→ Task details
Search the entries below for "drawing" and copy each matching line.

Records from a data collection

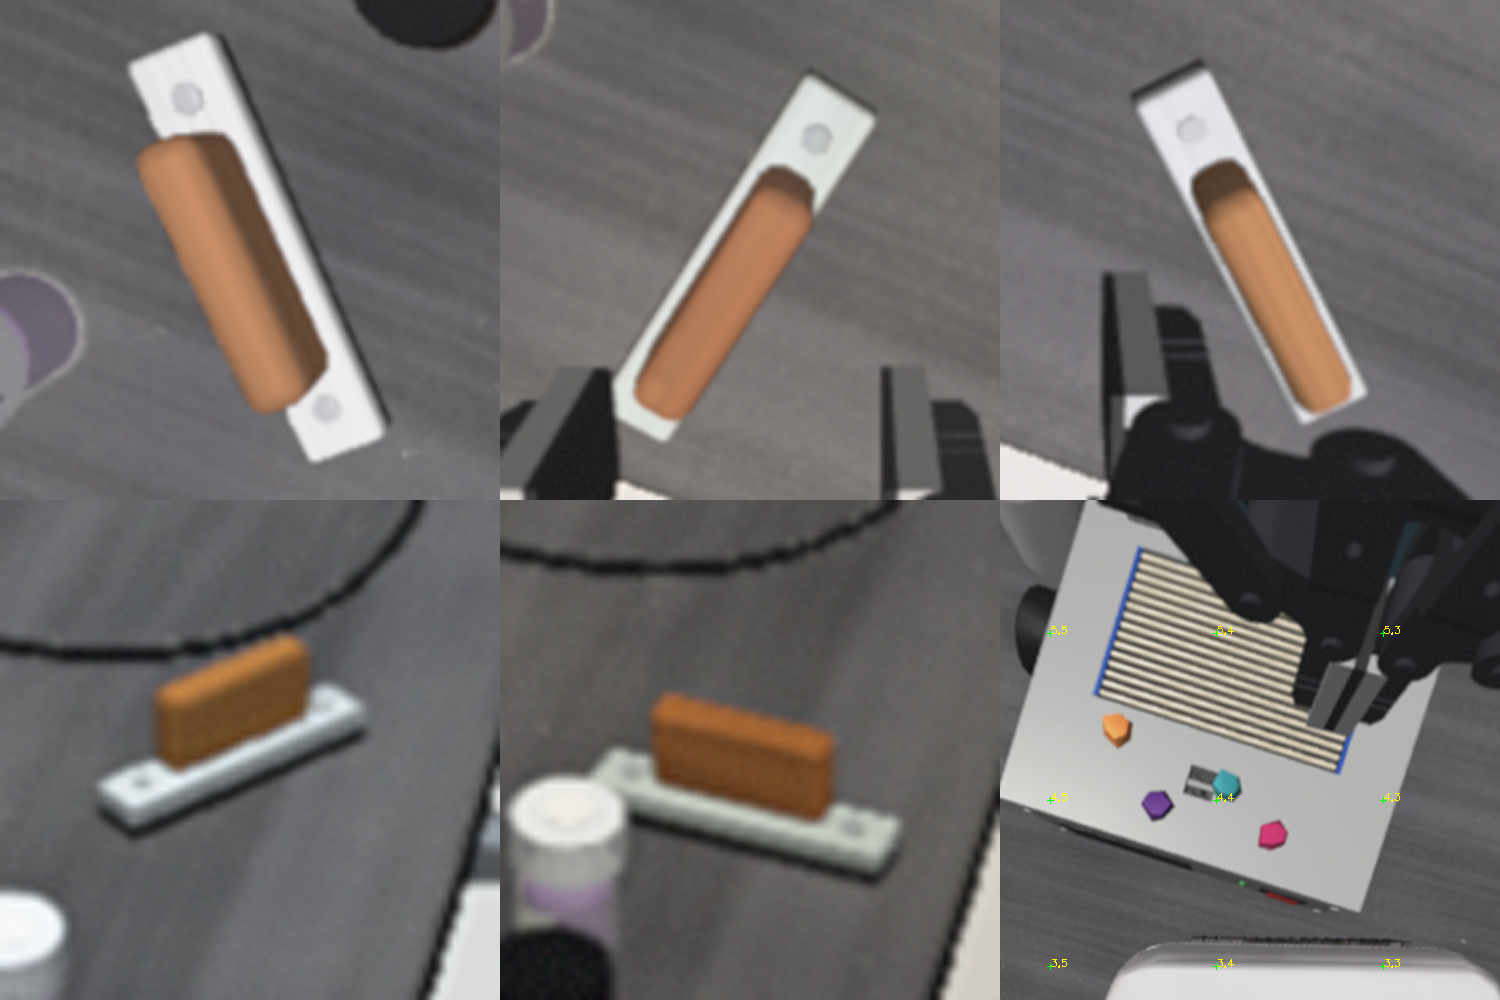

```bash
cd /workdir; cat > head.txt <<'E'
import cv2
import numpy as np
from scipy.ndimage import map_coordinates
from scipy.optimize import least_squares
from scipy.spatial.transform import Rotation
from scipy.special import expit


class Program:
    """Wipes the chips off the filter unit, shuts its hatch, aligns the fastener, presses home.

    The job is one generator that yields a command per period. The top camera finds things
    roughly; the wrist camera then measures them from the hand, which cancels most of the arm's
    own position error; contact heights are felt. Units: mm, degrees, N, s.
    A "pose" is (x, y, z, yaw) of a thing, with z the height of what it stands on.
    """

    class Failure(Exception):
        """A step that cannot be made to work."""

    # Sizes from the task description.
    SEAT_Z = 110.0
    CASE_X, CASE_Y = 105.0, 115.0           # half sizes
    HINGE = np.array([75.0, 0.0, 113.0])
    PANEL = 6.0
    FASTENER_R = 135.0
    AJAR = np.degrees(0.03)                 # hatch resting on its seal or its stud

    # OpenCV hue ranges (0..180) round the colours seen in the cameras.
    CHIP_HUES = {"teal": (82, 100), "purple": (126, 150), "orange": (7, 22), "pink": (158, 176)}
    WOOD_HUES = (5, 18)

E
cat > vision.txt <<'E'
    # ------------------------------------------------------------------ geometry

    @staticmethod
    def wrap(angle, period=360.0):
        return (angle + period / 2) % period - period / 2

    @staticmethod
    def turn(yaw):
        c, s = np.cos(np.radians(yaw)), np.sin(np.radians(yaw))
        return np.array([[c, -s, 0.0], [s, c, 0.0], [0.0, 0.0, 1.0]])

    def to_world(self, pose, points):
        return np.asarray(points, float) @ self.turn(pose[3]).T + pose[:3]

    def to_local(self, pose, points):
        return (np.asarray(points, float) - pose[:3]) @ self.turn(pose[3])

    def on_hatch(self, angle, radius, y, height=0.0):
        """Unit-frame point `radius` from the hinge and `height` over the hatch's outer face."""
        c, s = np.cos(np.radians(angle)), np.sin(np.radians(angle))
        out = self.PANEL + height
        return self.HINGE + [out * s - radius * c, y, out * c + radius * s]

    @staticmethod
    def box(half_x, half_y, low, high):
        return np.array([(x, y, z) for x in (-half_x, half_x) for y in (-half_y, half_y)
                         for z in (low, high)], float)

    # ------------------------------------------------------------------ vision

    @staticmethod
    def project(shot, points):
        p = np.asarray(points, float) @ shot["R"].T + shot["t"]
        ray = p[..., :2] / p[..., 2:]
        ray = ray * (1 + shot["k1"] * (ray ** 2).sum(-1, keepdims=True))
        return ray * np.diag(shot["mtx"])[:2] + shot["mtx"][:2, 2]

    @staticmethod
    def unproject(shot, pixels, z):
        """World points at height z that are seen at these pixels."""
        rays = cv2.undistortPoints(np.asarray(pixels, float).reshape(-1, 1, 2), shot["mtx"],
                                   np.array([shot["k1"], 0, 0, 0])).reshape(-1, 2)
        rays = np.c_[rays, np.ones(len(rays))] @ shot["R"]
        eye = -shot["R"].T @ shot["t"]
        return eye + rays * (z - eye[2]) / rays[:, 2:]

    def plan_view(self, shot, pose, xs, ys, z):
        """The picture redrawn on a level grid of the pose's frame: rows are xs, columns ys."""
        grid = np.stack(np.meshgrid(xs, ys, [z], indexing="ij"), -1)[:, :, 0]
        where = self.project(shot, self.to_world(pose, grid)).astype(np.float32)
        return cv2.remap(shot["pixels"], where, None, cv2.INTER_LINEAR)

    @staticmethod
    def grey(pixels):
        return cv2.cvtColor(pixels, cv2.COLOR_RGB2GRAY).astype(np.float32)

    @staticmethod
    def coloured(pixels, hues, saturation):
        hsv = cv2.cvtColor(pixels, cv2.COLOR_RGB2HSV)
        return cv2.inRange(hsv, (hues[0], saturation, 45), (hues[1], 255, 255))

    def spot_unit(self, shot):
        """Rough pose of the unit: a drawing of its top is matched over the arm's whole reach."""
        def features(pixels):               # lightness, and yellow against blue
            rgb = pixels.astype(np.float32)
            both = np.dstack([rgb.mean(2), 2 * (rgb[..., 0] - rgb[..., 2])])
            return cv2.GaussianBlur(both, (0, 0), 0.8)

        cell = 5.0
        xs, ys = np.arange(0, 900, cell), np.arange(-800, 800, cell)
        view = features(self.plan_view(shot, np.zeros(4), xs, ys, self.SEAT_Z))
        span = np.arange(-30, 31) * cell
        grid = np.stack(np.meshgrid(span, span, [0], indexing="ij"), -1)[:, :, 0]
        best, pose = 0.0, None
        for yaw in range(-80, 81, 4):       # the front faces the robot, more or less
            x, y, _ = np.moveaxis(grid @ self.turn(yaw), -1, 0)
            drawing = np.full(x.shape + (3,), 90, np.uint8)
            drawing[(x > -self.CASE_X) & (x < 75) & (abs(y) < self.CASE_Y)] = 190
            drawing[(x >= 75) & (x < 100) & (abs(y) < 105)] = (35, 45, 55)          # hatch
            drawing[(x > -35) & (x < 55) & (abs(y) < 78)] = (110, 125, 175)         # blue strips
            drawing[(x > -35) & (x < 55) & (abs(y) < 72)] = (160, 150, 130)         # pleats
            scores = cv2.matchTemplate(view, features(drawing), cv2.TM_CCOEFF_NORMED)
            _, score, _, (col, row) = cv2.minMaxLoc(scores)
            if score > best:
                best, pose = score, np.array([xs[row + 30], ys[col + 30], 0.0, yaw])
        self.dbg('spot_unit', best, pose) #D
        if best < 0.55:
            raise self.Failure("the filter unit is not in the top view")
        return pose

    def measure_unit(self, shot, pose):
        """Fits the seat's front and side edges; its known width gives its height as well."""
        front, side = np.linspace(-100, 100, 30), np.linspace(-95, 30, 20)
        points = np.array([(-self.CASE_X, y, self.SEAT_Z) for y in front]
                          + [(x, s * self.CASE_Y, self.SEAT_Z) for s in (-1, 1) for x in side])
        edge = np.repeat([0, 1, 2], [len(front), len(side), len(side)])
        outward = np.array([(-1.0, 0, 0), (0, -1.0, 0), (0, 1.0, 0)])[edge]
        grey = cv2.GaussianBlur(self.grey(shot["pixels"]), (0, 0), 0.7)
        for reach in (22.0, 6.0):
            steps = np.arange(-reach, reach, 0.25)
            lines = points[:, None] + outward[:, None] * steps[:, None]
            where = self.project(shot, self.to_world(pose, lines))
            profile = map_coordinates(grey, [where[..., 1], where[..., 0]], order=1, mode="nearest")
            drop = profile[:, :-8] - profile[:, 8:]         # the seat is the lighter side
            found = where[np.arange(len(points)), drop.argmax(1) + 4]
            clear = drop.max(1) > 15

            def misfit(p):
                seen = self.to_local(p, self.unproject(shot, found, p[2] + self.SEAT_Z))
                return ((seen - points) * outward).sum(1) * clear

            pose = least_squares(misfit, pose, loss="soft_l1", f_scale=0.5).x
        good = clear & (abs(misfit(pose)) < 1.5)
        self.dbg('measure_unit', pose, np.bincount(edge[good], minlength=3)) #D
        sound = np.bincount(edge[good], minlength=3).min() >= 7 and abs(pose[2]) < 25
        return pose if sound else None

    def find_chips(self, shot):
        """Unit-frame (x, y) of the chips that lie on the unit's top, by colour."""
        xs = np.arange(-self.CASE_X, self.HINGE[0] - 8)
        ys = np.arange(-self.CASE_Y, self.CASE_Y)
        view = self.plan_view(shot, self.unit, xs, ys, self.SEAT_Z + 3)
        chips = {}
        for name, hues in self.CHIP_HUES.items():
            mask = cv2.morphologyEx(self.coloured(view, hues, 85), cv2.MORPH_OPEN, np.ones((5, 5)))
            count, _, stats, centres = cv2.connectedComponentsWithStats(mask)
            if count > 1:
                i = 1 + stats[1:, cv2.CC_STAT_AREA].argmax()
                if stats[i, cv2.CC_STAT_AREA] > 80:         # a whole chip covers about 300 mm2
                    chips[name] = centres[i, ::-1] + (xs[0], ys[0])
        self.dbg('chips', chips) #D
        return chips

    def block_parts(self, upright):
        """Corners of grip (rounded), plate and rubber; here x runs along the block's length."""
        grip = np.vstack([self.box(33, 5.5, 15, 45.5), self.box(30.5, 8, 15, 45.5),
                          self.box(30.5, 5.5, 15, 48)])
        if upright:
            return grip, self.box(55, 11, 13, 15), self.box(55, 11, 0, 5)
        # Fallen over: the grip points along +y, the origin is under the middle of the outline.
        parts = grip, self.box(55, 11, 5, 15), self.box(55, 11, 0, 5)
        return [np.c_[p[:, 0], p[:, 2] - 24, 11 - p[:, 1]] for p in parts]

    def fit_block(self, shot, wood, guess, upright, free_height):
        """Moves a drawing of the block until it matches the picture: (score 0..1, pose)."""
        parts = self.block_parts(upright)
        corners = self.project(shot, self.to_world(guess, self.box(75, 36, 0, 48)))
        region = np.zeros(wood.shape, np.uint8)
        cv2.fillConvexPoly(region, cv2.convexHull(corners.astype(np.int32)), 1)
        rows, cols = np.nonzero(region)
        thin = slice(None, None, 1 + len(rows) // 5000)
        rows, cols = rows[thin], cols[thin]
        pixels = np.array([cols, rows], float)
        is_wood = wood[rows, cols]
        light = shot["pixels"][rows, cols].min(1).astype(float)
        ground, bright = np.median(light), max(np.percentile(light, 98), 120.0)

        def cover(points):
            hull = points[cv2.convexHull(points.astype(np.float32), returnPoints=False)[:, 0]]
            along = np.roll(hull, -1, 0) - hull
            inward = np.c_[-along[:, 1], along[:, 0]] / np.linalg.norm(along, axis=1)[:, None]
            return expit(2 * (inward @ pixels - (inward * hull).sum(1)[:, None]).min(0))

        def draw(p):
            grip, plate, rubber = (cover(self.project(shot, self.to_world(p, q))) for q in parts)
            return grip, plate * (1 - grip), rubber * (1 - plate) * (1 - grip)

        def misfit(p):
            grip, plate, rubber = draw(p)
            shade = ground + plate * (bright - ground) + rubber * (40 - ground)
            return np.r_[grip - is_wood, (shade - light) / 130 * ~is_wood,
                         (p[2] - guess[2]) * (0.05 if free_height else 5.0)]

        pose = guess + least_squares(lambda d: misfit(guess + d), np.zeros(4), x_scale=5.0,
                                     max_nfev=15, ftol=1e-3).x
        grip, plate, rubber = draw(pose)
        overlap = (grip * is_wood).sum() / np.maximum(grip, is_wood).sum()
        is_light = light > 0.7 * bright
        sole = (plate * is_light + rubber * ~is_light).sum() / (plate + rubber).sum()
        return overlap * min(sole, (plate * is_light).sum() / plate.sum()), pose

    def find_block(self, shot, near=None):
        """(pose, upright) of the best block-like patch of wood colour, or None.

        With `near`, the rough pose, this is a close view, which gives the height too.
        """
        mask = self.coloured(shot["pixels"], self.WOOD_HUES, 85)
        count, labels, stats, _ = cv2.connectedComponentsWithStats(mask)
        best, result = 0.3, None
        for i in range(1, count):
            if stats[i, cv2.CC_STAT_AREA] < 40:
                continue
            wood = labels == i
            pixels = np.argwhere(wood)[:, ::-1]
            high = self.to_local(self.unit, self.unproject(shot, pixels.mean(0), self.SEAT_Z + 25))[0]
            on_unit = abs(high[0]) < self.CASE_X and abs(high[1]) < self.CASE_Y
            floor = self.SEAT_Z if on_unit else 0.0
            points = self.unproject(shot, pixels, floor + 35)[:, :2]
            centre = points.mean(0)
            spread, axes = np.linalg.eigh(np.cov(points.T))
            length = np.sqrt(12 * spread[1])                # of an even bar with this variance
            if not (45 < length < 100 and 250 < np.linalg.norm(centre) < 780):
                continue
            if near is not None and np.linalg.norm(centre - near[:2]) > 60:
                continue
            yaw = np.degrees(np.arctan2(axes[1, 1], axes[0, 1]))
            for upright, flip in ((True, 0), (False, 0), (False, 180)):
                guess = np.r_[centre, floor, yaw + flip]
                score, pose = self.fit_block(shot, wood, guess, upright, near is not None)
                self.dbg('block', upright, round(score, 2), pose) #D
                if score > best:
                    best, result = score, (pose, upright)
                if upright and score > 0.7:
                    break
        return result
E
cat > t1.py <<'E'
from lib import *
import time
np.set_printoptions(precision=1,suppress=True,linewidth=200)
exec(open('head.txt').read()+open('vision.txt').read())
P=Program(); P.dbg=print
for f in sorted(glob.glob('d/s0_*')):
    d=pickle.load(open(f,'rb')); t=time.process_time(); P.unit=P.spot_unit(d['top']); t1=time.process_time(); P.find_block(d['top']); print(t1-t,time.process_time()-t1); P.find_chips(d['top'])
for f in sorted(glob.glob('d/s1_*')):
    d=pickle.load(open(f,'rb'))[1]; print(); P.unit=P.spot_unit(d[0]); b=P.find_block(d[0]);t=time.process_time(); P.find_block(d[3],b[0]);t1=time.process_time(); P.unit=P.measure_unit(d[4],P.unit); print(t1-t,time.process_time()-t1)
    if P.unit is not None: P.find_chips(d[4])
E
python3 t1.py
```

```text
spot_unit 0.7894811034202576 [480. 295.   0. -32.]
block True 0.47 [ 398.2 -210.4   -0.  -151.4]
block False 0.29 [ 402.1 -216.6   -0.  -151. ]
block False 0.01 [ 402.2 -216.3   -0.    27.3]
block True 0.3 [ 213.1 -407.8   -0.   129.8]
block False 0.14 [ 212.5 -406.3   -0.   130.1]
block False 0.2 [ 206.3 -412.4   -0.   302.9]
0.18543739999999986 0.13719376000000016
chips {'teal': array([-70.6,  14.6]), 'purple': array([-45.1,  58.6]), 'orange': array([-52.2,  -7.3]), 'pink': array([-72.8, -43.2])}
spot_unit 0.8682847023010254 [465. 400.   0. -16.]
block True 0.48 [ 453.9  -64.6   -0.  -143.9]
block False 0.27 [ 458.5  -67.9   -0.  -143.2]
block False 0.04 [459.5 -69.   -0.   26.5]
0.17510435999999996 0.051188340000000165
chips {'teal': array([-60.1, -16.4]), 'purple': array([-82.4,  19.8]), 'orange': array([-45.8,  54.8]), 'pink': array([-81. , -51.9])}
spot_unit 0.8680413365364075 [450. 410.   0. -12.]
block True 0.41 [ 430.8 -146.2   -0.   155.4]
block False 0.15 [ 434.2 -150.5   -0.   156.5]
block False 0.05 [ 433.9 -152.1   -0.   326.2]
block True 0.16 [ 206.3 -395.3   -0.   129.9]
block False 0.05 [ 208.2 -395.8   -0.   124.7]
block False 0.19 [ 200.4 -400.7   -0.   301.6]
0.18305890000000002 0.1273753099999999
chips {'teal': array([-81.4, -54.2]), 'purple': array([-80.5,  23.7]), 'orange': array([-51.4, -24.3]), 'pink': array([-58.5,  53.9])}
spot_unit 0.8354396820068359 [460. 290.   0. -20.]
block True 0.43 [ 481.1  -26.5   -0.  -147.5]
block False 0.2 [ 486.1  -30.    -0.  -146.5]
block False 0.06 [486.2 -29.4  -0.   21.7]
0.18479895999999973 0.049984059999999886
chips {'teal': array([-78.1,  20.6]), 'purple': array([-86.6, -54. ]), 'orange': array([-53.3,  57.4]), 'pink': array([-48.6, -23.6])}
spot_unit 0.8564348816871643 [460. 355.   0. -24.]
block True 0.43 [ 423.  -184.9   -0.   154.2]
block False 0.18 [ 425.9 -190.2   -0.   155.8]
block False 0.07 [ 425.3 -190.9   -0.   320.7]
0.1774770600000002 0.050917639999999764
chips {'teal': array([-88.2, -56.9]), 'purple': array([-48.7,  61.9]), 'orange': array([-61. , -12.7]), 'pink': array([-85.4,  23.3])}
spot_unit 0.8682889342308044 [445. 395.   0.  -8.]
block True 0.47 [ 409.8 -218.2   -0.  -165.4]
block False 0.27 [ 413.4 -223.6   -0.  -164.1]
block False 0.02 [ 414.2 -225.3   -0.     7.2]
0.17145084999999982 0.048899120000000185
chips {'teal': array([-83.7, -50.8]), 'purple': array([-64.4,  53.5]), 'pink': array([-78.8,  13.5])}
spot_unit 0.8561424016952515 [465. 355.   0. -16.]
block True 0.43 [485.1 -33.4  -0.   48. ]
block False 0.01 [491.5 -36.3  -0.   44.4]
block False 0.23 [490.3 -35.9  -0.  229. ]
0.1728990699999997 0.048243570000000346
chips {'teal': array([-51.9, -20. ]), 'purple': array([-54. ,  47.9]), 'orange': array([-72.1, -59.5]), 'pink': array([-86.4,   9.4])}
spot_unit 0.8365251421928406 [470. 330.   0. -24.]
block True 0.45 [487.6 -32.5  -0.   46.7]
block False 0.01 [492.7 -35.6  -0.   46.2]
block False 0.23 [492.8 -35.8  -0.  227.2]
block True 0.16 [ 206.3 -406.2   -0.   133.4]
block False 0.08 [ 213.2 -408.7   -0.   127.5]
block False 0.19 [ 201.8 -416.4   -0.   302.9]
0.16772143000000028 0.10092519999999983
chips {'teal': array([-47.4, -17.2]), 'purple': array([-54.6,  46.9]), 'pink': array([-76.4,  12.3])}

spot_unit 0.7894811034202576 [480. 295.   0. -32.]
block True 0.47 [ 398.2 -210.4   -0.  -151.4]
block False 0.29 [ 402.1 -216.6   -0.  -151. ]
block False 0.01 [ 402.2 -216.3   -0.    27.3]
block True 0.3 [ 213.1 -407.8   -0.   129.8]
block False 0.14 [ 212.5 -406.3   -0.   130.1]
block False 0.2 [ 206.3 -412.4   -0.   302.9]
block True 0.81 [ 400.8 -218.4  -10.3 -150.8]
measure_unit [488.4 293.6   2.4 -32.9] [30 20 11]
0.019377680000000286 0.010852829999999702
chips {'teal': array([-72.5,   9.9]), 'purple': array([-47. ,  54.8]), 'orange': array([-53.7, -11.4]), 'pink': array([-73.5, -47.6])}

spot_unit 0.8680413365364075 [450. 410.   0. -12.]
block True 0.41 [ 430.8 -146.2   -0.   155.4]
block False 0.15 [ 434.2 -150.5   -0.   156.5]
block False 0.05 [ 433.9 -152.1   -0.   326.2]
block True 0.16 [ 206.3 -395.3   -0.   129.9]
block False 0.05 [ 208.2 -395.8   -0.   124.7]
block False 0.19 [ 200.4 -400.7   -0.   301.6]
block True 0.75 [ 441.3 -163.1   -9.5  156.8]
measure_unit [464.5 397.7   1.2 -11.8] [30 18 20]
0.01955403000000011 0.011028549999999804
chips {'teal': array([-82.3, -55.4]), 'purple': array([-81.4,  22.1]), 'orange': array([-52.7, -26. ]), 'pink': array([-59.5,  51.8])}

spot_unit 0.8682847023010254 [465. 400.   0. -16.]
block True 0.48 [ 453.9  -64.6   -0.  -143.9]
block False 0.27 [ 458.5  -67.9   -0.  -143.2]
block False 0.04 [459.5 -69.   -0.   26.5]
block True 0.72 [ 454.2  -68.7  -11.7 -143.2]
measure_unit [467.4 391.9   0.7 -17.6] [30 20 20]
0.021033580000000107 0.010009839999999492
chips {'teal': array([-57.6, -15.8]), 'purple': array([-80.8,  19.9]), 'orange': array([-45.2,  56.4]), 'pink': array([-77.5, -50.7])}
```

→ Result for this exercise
        """Rough pose of the unit: a drawing of its top is matched over the arm's whole reach."""
            drawing = np.full(x.shape + (3,), 90, np.uint8)
            drawing[(x > -self.CASE_X) & (x < 75) & (abs(y) < self.CASE_Y)] = 190
            drawing[(x >= 75) & (x < 100) & (abs(y) < 105)] = (35, 45, 55)          # hatch
            drawing[(x > -35) & (x < 55) & (abs(y) < 78)] = (110, 125, 175)         # blue strips
            drawing[(x > -35) & (x < 55) & (abs(y) < 72)] = (160, 150, 130)         # pleats
            scores = cv2.matchTemplate(view, features(drawing), cv2.TM_CCOEFF_NORMED)
        """Moves a drawing of the block until it matches the picture: (score 0..1, pose)."""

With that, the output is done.